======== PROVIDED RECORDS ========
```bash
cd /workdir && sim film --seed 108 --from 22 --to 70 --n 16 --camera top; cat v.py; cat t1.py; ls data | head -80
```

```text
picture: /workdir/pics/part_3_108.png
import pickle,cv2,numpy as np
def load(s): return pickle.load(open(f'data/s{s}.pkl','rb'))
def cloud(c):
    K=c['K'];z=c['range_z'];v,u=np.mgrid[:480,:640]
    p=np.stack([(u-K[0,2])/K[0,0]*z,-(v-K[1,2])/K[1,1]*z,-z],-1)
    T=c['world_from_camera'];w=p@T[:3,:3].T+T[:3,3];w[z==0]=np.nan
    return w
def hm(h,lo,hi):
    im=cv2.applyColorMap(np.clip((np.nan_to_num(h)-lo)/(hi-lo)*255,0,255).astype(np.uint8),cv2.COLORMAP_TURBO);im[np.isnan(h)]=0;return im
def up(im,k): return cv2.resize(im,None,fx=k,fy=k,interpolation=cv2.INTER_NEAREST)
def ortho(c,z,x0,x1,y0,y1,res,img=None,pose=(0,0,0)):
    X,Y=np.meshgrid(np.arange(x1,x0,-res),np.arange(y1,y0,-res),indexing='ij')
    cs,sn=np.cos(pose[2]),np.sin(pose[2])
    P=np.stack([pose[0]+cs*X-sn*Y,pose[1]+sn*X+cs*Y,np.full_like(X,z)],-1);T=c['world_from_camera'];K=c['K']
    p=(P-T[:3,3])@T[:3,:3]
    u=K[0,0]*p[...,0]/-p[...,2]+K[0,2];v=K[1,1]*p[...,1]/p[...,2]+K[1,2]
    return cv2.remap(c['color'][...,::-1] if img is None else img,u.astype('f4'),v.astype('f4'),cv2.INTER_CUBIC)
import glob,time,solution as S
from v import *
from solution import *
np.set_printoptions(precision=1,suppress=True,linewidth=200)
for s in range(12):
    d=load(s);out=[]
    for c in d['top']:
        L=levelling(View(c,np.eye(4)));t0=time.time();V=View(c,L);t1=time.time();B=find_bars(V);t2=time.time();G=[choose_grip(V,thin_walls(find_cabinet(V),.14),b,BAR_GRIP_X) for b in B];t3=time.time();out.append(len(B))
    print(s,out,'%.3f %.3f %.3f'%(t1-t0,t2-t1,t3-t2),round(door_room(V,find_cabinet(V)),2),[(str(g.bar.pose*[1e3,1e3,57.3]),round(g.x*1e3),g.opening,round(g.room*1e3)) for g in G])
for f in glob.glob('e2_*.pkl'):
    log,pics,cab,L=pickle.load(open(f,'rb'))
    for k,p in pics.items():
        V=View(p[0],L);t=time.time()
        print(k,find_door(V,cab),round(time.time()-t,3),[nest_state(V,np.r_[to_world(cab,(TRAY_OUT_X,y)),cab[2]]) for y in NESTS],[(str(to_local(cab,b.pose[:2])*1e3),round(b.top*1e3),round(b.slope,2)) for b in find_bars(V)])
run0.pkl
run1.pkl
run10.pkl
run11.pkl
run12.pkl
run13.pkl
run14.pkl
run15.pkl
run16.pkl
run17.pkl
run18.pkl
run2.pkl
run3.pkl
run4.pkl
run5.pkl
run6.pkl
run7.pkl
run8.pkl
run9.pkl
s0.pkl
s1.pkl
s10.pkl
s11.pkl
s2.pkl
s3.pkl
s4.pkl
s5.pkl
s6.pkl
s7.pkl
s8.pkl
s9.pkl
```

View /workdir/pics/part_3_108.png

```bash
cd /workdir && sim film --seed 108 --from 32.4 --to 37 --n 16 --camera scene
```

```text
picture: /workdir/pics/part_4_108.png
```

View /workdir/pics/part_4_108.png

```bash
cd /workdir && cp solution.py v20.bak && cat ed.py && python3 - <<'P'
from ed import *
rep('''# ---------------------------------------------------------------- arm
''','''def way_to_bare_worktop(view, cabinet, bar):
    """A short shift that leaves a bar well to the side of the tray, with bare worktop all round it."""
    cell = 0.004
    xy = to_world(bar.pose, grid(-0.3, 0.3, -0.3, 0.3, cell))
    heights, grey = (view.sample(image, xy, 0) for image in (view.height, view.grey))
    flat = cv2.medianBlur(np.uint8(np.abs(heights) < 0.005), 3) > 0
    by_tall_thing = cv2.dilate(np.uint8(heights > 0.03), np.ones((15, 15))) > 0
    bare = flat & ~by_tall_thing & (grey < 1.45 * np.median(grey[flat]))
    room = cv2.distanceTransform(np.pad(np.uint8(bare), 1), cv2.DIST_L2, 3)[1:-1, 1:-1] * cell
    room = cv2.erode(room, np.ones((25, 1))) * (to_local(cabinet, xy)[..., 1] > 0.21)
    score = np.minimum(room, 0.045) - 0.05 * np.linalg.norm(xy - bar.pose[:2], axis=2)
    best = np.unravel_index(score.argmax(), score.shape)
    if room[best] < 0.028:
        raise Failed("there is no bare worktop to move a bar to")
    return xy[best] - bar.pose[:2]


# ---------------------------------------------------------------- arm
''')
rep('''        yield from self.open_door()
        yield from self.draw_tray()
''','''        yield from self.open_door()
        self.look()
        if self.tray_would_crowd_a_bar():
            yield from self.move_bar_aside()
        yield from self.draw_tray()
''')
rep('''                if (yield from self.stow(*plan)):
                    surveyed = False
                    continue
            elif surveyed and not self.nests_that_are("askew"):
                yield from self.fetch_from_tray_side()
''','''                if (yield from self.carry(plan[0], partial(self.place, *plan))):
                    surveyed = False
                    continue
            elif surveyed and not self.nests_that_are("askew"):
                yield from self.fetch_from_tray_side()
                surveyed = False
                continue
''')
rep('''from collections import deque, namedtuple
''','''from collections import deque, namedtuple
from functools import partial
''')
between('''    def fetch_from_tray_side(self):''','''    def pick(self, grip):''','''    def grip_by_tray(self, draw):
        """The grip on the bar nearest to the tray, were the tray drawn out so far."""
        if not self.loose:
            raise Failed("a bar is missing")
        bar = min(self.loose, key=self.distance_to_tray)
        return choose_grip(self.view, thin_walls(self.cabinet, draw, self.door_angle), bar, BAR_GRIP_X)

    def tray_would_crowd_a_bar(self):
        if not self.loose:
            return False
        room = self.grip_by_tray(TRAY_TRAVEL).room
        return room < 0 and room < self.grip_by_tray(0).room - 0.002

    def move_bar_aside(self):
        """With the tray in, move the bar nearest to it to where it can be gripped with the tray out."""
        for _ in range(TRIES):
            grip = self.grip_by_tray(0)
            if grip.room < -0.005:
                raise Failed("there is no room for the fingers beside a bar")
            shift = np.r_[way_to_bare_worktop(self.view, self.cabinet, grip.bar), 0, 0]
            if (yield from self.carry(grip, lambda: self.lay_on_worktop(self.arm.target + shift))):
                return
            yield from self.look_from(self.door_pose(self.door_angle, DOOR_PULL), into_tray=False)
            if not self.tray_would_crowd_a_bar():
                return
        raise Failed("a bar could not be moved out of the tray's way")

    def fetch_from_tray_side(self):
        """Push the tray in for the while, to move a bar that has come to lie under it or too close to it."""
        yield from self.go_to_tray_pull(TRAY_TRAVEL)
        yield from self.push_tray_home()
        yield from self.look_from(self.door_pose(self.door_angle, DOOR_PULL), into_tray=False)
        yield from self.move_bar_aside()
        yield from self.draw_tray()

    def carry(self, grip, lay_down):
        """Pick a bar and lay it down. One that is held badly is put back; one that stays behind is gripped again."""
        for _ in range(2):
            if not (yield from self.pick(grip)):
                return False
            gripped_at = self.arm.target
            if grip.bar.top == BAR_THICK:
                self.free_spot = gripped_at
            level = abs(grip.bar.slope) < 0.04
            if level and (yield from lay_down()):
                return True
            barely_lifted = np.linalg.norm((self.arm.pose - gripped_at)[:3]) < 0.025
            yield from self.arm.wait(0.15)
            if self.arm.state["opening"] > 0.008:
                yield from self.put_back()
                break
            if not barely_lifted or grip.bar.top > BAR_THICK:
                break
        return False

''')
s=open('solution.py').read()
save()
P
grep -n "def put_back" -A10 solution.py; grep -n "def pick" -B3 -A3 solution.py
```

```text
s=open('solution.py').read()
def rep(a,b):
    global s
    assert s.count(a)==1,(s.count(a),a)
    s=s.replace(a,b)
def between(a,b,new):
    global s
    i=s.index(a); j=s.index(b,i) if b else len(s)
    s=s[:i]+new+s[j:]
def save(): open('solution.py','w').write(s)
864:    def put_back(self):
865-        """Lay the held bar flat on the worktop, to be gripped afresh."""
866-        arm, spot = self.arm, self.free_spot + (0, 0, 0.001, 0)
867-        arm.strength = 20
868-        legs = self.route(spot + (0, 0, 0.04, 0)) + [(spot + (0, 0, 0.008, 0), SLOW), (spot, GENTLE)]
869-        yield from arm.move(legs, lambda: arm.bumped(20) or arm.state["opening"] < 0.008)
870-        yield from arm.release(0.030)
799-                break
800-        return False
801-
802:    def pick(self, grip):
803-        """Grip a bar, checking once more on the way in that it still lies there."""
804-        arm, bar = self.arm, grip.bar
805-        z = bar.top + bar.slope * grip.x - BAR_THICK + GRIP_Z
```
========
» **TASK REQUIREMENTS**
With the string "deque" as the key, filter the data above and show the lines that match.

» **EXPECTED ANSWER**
rep('''from collections import deque, namedtuple
''','''from collections import deque, namedtuple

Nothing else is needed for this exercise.